Tribunal Administratif de Bordeaux — Décision N° TA33-2306176

mardi 1 octobre 2024

JuridictionTribunal Administratif de Bordeaux
SectionTribunal Administratif de Bordeaux
N° DossierTA33-2306176
TypeDécision
RecoursExcès de pouvoir
PublicationD
Formation1ère Chambre

Résumé IA

Le Tribunal Administratif de Bordeaux a rejeté la requête de M. A, ressortissant sénégalais, qui contestait le refus de titre de séjour, l'obligation de quitter le territoire français et la fixation du pays de destination pris par le préfet de la Gironde. Le tribunal a écarté les moyens d'incompétence du signataire et d'insuffisance de motivation de la décision de refus de séjour. Il a jugé que la décision était suffisamment motivée en droit et en fait, et que la délégation de signature était régulièrement publiée et applicable.
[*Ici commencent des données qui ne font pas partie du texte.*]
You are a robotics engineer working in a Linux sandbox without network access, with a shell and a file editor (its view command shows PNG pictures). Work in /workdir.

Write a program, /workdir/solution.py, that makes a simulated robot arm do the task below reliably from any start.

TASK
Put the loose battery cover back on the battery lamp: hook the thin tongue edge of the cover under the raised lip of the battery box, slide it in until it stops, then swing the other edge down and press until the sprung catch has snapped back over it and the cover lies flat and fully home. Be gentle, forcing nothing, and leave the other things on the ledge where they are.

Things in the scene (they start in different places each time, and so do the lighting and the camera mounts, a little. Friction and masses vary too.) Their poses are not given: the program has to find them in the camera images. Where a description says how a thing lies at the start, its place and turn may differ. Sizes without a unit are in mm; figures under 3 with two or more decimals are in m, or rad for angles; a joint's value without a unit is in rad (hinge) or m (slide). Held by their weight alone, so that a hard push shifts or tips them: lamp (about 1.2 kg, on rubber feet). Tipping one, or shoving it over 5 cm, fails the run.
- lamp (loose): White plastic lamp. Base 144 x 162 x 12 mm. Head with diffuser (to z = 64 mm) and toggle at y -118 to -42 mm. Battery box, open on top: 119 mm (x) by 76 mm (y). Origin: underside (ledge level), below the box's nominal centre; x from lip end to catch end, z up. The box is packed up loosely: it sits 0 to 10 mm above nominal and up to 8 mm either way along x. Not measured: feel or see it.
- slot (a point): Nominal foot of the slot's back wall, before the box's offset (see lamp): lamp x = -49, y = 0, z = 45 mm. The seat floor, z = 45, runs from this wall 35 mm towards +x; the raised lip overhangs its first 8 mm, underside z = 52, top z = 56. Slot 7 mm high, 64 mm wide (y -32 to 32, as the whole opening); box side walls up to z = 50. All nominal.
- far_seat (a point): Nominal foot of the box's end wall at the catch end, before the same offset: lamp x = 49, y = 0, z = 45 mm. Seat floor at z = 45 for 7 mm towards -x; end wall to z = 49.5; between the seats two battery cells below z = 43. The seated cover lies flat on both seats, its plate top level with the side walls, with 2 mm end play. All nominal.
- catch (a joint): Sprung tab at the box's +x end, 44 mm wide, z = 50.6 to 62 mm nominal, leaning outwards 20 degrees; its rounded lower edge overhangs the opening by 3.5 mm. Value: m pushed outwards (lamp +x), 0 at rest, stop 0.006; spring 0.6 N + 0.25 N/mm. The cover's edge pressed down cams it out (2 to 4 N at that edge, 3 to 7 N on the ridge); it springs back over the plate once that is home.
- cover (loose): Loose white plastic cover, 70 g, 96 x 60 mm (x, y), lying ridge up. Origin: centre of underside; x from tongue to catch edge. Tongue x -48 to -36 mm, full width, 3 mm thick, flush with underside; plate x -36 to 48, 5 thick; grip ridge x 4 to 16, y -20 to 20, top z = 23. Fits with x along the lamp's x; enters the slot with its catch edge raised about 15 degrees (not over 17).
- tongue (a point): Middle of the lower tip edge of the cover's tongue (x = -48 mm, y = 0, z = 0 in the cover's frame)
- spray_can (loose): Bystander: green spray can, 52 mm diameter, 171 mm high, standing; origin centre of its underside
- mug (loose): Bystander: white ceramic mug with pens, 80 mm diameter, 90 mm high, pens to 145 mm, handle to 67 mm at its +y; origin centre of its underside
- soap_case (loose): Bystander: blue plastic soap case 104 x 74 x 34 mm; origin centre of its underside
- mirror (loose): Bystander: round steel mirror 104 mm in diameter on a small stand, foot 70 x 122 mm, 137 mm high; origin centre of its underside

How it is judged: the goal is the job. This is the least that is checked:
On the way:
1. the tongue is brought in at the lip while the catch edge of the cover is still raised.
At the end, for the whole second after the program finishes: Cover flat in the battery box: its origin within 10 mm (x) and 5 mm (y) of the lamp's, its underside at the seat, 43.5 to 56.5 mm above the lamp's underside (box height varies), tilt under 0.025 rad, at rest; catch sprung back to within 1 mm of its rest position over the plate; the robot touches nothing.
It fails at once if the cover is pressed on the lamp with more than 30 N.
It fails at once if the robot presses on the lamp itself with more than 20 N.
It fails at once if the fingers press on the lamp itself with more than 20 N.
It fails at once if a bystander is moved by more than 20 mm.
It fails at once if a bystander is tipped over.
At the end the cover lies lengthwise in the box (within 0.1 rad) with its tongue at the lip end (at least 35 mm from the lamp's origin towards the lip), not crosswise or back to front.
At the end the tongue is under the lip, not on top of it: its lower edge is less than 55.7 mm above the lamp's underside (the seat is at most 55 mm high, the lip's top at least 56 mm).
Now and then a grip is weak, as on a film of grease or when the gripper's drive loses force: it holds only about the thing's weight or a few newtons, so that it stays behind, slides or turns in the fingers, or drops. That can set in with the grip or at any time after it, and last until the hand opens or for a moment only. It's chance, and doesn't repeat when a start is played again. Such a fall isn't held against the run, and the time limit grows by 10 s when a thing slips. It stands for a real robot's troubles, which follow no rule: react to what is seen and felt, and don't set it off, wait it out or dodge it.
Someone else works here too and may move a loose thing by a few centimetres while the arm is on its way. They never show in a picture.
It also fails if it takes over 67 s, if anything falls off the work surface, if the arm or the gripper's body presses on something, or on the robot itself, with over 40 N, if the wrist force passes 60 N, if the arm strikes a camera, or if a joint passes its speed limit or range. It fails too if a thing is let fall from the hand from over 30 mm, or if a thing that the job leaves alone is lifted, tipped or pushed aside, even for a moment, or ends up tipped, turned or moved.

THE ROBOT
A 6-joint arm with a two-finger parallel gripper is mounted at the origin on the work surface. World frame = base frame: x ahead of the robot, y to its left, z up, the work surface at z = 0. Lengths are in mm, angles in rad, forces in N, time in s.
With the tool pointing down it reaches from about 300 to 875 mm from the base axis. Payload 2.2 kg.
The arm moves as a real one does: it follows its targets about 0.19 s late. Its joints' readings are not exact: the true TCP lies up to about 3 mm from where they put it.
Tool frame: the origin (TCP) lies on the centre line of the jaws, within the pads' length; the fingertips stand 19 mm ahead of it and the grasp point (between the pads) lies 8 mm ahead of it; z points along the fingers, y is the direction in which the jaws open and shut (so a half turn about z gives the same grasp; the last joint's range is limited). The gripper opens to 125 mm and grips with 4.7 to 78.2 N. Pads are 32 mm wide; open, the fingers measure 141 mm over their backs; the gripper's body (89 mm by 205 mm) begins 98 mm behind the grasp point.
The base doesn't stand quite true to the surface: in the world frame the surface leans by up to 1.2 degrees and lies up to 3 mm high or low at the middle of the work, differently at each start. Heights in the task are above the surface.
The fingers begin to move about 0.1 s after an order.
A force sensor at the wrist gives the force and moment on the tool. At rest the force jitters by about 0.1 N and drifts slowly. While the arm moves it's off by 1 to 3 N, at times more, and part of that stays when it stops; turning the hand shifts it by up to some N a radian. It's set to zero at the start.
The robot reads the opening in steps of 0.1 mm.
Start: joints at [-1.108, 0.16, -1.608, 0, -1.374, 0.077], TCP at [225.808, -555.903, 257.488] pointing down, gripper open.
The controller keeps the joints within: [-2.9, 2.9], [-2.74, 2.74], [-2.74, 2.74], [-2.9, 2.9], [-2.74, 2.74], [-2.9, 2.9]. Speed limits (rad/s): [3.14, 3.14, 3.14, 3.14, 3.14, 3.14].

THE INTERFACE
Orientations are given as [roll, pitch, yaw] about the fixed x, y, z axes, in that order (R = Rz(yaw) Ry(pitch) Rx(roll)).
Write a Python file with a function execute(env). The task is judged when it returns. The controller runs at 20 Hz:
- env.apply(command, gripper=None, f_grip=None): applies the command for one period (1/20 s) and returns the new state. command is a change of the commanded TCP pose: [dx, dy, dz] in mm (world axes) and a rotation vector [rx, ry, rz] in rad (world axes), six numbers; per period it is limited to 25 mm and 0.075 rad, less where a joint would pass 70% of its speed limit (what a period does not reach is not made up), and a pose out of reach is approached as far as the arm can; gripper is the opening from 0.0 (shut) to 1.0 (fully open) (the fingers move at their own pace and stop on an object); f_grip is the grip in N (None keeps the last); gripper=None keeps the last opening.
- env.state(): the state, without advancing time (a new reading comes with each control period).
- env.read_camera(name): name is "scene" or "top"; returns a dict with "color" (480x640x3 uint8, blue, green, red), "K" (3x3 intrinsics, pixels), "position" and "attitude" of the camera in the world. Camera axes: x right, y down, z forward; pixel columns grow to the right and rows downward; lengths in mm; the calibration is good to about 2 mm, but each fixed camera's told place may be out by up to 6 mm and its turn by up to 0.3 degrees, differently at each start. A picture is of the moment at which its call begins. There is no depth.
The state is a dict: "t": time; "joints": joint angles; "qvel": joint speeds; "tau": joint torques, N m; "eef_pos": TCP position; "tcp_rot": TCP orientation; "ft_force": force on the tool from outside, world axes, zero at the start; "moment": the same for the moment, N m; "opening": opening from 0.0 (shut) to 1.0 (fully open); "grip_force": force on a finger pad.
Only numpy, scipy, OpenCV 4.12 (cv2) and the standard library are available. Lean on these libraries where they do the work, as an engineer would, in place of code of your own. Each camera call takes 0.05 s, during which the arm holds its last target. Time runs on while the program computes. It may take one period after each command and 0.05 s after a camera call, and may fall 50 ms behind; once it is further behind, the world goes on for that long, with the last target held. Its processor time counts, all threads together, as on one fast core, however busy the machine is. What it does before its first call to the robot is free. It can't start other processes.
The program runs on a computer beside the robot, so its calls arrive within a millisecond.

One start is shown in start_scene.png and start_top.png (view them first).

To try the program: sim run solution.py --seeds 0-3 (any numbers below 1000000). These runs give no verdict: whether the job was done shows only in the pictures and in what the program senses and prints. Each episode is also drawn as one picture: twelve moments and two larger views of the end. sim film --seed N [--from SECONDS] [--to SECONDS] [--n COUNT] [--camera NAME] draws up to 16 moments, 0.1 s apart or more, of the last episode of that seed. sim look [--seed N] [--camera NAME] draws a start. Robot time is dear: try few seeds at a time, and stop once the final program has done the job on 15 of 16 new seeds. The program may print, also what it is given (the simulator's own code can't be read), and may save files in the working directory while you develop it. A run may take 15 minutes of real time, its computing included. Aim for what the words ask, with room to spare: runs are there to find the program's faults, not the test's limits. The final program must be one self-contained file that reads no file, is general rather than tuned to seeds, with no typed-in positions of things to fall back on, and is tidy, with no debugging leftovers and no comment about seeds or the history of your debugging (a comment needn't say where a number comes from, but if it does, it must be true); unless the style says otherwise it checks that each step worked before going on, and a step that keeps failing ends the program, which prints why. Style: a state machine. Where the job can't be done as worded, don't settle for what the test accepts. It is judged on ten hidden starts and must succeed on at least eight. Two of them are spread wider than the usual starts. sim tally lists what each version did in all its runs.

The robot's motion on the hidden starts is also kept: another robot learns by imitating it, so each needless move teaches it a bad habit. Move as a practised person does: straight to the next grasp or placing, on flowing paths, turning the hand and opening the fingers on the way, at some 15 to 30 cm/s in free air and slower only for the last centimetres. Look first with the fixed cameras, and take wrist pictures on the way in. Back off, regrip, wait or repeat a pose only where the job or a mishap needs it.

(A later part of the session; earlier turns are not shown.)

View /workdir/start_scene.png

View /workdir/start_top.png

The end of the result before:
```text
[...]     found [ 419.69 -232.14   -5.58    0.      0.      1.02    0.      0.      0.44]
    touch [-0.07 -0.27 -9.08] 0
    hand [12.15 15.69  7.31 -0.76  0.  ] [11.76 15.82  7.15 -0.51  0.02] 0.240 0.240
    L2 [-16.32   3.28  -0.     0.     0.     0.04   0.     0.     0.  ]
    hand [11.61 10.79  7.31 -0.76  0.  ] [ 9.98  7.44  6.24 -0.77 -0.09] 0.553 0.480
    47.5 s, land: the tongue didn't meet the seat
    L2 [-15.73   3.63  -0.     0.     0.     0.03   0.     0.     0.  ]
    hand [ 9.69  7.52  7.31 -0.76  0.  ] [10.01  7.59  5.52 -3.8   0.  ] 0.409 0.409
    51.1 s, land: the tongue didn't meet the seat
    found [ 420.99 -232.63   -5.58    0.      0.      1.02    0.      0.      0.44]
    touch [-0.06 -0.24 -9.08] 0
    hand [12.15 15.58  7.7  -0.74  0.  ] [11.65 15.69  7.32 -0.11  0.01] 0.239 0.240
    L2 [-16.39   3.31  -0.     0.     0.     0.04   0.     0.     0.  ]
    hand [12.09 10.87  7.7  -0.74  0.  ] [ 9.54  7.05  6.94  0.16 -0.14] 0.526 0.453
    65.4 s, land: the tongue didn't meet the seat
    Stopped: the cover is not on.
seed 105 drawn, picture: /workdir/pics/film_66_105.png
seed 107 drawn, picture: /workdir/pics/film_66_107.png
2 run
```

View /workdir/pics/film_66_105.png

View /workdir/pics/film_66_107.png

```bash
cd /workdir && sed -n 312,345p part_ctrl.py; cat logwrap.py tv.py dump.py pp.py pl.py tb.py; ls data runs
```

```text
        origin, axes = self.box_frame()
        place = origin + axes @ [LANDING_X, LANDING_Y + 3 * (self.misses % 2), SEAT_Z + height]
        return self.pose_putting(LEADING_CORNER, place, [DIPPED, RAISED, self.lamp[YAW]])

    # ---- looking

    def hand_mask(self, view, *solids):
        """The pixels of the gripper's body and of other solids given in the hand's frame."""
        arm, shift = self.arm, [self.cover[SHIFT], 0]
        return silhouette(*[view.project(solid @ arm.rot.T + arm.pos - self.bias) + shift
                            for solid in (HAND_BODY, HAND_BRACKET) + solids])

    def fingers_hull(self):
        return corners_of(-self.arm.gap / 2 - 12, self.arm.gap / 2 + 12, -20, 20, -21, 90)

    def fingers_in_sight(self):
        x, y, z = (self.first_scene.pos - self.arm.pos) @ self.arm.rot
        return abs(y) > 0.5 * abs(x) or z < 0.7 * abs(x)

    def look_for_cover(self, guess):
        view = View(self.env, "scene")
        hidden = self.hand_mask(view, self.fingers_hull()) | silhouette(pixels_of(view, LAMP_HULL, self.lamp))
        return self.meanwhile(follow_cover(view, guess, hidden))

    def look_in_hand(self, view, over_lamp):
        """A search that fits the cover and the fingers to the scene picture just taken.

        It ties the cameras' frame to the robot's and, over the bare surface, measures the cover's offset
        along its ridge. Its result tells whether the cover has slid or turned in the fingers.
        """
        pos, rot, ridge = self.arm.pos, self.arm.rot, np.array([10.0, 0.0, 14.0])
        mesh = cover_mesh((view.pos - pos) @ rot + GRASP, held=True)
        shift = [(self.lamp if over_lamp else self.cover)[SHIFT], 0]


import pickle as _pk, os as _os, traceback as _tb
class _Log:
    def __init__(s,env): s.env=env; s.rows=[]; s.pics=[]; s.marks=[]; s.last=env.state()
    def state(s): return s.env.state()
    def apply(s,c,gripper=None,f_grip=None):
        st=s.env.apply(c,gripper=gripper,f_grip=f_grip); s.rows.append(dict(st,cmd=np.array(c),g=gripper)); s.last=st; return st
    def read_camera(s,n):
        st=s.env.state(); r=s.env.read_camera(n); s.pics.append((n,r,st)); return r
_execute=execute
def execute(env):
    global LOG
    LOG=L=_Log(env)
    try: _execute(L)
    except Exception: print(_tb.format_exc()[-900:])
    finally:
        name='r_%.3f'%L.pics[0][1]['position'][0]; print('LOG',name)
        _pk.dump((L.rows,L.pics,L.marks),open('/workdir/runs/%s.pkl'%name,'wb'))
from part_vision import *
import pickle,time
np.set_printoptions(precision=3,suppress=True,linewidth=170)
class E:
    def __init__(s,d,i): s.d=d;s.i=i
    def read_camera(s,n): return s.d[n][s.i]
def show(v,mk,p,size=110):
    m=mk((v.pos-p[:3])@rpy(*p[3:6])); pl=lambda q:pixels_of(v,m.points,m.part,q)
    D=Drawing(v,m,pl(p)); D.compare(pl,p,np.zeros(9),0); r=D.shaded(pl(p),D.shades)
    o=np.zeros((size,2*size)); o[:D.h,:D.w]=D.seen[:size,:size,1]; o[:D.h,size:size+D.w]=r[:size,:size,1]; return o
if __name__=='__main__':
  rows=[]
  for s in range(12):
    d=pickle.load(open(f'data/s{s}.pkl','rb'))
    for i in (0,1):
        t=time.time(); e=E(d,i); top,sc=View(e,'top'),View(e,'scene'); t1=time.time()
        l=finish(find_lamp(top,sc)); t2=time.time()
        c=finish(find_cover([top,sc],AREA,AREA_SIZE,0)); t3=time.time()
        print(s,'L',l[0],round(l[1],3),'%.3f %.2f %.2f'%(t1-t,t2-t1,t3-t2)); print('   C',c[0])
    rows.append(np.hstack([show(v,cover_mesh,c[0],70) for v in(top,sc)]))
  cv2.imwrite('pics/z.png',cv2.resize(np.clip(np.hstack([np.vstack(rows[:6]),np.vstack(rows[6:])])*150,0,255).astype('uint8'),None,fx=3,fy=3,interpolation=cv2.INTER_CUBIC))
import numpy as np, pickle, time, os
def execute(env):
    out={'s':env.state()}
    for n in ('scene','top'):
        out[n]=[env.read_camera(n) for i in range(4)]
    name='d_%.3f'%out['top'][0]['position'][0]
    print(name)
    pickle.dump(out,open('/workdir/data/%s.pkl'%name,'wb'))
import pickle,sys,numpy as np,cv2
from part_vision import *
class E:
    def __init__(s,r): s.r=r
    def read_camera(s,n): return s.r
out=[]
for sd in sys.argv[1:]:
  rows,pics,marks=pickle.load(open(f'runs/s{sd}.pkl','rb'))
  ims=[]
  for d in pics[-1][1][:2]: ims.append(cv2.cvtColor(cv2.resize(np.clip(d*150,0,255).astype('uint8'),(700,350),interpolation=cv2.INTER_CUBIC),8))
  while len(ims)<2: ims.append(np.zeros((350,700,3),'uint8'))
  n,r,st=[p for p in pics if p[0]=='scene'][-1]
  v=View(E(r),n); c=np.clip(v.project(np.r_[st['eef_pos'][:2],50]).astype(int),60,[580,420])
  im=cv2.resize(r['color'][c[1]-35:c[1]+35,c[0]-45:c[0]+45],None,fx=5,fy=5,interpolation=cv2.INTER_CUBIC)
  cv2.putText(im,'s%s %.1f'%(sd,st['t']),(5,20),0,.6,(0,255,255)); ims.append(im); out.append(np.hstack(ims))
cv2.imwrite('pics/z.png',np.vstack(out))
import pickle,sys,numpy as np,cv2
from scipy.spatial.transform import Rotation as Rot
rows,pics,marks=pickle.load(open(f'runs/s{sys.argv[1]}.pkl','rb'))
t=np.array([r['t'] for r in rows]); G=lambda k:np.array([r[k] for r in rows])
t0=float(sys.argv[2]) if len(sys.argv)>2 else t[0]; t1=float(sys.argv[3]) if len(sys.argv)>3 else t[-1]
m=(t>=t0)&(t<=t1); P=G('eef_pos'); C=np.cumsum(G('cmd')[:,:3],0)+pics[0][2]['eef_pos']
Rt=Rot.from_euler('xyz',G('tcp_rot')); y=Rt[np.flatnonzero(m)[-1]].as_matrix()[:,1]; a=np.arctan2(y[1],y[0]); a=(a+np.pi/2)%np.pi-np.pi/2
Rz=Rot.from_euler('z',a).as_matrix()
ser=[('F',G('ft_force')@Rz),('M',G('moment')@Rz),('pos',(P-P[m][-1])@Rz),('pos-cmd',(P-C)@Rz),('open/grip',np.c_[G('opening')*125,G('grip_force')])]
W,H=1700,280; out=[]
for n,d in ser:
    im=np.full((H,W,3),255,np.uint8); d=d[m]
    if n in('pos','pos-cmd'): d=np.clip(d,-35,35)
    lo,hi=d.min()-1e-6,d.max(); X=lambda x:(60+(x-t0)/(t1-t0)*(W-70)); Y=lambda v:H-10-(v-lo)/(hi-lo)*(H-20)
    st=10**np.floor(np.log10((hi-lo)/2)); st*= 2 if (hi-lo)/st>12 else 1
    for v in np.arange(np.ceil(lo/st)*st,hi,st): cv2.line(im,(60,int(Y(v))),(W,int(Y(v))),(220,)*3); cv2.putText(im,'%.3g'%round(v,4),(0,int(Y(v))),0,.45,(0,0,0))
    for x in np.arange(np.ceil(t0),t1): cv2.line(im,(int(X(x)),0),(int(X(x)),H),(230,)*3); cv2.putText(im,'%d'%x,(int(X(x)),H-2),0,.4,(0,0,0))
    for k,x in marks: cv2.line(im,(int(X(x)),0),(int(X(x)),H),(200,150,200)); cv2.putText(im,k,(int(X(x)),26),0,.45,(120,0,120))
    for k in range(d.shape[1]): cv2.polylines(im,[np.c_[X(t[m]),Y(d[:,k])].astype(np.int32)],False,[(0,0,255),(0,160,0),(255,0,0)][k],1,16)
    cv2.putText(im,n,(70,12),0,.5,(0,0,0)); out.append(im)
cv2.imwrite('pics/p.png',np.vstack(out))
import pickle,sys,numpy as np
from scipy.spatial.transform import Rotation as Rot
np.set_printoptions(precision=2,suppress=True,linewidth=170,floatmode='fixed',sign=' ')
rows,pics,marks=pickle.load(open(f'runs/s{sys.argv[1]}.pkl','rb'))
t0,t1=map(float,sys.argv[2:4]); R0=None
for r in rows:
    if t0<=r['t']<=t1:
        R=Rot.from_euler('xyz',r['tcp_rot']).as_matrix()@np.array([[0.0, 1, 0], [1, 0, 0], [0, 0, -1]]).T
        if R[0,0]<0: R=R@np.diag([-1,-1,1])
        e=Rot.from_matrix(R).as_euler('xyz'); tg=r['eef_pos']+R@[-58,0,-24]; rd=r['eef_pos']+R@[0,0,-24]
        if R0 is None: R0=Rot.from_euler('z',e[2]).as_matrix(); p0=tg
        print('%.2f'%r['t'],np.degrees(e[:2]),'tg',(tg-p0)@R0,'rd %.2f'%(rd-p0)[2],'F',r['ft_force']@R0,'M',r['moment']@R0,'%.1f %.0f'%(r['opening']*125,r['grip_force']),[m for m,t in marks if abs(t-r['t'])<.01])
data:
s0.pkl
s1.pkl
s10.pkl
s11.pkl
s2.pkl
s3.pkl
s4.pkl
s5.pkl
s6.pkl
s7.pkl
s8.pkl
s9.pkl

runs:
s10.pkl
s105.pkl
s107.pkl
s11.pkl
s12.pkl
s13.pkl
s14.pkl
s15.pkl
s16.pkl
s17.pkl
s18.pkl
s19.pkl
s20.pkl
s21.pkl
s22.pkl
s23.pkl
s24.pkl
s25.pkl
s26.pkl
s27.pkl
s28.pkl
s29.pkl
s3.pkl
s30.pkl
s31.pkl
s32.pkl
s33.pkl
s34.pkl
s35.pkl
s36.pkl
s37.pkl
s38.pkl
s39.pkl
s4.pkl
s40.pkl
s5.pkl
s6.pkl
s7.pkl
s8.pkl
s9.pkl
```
La solution retenue est le rejet de l'ensemble des conclusions de M. A, sans qu'il soit nécessaire d'examiner les autres moyens soulevés.

Texte intégral

Vu la procédure suivante :

Par une requête enregistrée le 8 novembre 2023, M. J A, représenté par Me Diompy, demande au tribunal :

1°) de l'admettre au bénéfice de l'aide juridictionnelle à titre provisoire ;

2°) d'annuler l'arrêté du 29 novembre 2023 par lequel le préfet de la Gironde a refusé de lui délivrer un titre de séjour, l'a obligé à quitter le territoire français dans le délai de trente jours et a fixé le pays à destination duquel il sera éloigné à défaut de se conformer à cette mesure ;

3°) d'enjoindre au préfet de la Gironde de lui délivrer le titre de séjour sollicité, ou, à défaut, de réexaminer sa situation dans un délai de deux mois à compter de la notification du jugement à intervenir ;

4°) de mettre à la charge de l'État le versement à son conseil de la somme de 1 500 euros au titre des dispositions combinées de l'article L. 761-1 du code de justice administrative et de l'article 37 alinéa 2 de la loi du 10 juillet 1991 relative à l'aide juridictionnelle.

Il soutient que :

En ce qui concerne la décision portant refus de délivrance d'un titre de séjour :

- il n'est pas établi que la signataire de l'acte disposait d'une délégation de signature régulièrement publiée ; la délégation de signature, à supposer qu'elle existe, est incomplète ;

- elle est insuffisamment motivée ;

- elle a méconnu les dispositions de l'article L. 423-7 du code de l'entrée et du séjour des étrangers et du droit d'asile ;

- elle est entachée d'une erreur manifeste d'appréciation ;

- elle a méconnu les dispositions de l'article L. 423-23 du code de l'entrée et du séjour des étrangers et du droit d'asile ;

En ce qui concerne la décision portant obligation de quitter le territoire français :

- elle a méconnu les dispositions du 6° de l'article L. 511-4 du code l'entrée et du séjour des étrangers et du droit d'asile devenu 5° de l'article L. 611-3 ;

- elle a méconnu les stipulations de l'article 8 de la convention européenne de sauvegarde des droits de l'homme et des libertés fondamentales ;

- elle a méconnu les stipulations du paragraphe 1 de l'article 3 de la convention internationale relative aux droits de l'enfant ;

En ce qui concerne la décision portant fixation du pays de destination :

- elle est illégale dès lors que la décision portant obligation de quitter le territoire français est illégale ;

- elle est entachée d'un défaut de motivation.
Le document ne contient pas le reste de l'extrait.